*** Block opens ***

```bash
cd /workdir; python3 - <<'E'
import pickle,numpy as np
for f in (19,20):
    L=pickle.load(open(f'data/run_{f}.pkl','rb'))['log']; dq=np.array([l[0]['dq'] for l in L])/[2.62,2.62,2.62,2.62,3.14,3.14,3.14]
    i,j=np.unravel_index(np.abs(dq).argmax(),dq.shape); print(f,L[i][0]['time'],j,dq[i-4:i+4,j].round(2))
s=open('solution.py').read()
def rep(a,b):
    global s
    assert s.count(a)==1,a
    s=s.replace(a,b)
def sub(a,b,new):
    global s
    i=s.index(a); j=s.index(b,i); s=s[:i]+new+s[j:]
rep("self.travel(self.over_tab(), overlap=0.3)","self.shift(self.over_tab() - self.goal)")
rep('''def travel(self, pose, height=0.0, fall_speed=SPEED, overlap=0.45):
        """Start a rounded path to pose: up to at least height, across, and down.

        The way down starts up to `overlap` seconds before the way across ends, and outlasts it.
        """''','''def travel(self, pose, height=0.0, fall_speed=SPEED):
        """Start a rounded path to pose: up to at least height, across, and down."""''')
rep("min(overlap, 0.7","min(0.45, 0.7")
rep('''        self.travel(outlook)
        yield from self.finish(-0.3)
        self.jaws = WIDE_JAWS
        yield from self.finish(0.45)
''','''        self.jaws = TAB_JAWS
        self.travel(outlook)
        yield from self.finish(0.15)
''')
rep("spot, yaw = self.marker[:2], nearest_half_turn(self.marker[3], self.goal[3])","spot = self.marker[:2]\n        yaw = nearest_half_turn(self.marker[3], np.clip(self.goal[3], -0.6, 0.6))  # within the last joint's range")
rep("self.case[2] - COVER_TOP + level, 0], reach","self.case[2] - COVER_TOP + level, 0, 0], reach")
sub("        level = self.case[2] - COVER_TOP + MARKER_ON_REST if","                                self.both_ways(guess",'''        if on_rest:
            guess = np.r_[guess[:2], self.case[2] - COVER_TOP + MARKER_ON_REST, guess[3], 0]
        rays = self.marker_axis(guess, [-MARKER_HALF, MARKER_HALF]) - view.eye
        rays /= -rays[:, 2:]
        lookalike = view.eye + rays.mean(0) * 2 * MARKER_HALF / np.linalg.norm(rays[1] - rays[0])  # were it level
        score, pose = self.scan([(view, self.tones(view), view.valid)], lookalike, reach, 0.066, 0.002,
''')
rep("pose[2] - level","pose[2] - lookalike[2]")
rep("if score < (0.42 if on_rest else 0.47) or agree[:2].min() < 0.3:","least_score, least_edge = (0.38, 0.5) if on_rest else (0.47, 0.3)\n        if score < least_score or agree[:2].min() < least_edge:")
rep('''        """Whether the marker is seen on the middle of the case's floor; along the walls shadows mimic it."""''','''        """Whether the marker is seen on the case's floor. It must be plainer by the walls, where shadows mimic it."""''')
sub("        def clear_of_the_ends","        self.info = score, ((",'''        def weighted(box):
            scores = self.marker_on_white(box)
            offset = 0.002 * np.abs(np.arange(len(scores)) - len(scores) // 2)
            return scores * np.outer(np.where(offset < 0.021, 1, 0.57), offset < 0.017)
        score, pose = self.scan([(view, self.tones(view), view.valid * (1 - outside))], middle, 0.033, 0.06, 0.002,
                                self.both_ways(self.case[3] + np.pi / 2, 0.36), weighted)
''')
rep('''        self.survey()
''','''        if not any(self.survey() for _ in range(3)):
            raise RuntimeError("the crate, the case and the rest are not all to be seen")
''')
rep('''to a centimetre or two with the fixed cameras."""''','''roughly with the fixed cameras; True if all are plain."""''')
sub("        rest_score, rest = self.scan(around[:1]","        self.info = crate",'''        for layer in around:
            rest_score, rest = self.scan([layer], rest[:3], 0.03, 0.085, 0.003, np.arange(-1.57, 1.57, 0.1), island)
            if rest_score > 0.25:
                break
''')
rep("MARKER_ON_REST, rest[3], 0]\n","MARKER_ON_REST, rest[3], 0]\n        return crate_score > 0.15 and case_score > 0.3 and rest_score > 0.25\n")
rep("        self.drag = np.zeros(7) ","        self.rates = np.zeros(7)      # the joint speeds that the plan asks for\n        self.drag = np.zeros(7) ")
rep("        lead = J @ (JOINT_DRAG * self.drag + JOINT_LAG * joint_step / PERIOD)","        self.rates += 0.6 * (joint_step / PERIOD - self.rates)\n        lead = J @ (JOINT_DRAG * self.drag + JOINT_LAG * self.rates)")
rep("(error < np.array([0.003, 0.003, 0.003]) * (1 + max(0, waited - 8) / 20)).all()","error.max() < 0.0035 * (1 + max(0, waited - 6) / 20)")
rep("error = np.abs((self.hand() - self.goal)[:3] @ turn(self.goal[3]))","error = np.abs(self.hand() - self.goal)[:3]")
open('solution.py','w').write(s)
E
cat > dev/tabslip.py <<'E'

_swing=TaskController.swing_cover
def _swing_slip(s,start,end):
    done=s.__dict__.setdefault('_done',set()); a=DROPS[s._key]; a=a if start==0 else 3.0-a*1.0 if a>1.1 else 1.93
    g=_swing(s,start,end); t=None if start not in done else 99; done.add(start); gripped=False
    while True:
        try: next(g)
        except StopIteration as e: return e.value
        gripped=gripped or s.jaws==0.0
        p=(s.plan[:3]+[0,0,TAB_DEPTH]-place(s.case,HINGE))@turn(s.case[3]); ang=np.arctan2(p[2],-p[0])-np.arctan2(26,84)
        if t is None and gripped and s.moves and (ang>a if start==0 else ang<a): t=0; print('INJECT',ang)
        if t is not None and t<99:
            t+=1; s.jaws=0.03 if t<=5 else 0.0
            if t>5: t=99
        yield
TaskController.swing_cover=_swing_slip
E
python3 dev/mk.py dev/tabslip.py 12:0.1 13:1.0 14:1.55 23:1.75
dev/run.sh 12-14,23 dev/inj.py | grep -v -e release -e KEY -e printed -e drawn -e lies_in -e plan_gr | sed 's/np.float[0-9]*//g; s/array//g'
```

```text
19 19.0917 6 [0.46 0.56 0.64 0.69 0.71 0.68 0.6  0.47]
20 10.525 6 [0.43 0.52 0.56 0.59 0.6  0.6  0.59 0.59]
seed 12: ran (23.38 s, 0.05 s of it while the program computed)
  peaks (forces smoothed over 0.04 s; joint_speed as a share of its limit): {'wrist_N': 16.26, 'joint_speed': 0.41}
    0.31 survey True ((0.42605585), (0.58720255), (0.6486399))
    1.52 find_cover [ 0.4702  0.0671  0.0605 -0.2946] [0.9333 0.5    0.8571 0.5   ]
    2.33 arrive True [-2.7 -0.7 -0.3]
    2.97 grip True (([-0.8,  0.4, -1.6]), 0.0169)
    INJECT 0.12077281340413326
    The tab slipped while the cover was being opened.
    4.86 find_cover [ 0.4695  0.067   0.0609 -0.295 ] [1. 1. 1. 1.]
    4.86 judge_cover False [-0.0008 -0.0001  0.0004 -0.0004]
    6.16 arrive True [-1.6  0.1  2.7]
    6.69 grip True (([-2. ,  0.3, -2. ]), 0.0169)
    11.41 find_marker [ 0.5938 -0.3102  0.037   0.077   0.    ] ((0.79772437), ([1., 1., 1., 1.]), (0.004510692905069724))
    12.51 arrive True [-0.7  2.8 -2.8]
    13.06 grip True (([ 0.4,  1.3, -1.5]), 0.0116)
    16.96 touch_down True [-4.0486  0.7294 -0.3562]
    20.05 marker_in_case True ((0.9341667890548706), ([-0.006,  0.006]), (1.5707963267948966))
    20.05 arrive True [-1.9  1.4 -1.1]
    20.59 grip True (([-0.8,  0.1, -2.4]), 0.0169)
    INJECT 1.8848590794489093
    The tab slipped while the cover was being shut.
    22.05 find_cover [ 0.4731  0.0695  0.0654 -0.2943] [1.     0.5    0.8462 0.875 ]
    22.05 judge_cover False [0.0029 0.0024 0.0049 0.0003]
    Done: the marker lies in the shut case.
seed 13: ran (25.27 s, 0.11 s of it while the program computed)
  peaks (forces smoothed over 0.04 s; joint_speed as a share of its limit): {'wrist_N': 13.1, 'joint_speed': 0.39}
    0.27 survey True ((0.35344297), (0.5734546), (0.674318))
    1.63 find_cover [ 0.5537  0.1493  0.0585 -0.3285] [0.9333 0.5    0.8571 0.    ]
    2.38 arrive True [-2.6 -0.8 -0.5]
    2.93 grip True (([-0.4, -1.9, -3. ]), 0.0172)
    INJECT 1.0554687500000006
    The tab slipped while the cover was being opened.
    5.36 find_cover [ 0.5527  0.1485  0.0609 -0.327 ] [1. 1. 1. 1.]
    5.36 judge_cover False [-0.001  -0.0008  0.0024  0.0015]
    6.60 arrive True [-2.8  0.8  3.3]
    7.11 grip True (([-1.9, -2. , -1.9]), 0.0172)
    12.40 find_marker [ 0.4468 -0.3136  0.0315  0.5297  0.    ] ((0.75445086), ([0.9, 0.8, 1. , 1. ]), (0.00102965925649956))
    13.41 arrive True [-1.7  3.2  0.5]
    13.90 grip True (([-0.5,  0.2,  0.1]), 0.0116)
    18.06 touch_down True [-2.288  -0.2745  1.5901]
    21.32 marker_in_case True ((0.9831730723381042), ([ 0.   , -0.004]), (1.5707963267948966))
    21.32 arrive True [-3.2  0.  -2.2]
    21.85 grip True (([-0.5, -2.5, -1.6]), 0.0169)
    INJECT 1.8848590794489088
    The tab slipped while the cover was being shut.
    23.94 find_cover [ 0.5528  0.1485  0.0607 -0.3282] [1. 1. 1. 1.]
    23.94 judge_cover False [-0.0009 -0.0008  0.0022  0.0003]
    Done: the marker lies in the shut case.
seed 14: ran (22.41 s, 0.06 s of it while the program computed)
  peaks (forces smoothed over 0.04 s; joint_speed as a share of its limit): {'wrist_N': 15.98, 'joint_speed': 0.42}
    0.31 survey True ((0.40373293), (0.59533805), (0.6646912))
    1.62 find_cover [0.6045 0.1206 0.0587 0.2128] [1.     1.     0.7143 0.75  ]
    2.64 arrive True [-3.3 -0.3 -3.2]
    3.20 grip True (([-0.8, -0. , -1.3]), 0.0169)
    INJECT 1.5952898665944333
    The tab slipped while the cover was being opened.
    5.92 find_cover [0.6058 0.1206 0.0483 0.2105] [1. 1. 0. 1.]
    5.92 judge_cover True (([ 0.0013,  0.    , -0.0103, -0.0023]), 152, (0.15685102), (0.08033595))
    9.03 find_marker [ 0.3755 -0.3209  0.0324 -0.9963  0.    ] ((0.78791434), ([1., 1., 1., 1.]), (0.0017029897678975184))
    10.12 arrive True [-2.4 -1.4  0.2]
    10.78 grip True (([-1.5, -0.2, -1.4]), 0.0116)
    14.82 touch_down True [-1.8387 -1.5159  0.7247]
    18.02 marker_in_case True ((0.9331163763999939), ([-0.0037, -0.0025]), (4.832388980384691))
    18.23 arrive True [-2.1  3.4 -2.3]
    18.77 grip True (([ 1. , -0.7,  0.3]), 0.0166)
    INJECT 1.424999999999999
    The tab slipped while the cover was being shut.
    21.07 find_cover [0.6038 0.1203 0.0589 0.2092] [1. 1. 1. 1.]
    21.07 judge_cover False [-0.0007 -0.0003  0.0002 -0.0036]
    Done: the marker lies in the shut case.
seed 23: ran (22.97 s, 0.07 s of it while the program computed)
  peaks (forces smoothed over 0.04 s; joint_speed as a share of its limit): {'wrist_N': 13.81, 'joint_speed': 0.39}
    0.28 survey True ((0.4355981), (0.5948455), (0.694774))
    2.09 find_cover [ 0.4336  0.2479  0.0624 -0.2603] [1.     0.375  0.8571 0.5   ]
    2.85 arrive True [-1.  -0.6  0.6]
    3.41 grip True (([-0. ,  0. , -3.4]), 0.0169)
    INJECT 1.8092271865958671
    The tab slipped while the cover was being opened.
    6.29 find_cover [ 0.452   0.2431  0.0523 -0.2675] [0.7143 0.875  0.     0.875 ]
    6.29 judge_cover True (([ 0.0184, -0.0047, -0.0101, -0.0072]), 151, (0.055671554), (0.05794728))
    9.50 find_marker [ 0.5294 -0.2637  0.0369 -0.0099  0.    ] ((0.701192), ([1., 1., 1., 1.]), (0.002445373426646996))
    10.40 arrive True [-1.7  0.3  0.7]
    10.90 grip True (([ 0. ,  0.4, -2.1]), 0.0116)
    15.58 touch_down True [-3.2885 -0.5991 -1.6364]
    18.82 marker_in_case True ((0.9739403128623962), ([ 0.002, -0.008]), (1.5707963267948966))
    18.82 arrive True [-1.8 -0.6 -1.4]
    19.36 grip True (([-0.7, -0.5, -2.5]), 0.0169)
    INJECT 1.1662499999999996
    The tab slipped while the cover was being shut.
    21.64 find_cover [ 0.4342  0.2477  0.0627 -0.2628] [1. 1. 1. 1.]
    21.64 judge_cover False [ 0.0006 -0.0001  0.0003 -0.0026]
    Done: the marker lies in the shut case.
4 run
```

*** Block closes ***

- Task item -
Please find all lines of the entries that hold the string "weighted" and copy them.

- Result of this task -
sub("        def clear_of_the_ends","        self.info = score, ((",'''        def weighted(box):
                                self.both_ways(self.case[3] + np.pi / 2, 0.36), weighted)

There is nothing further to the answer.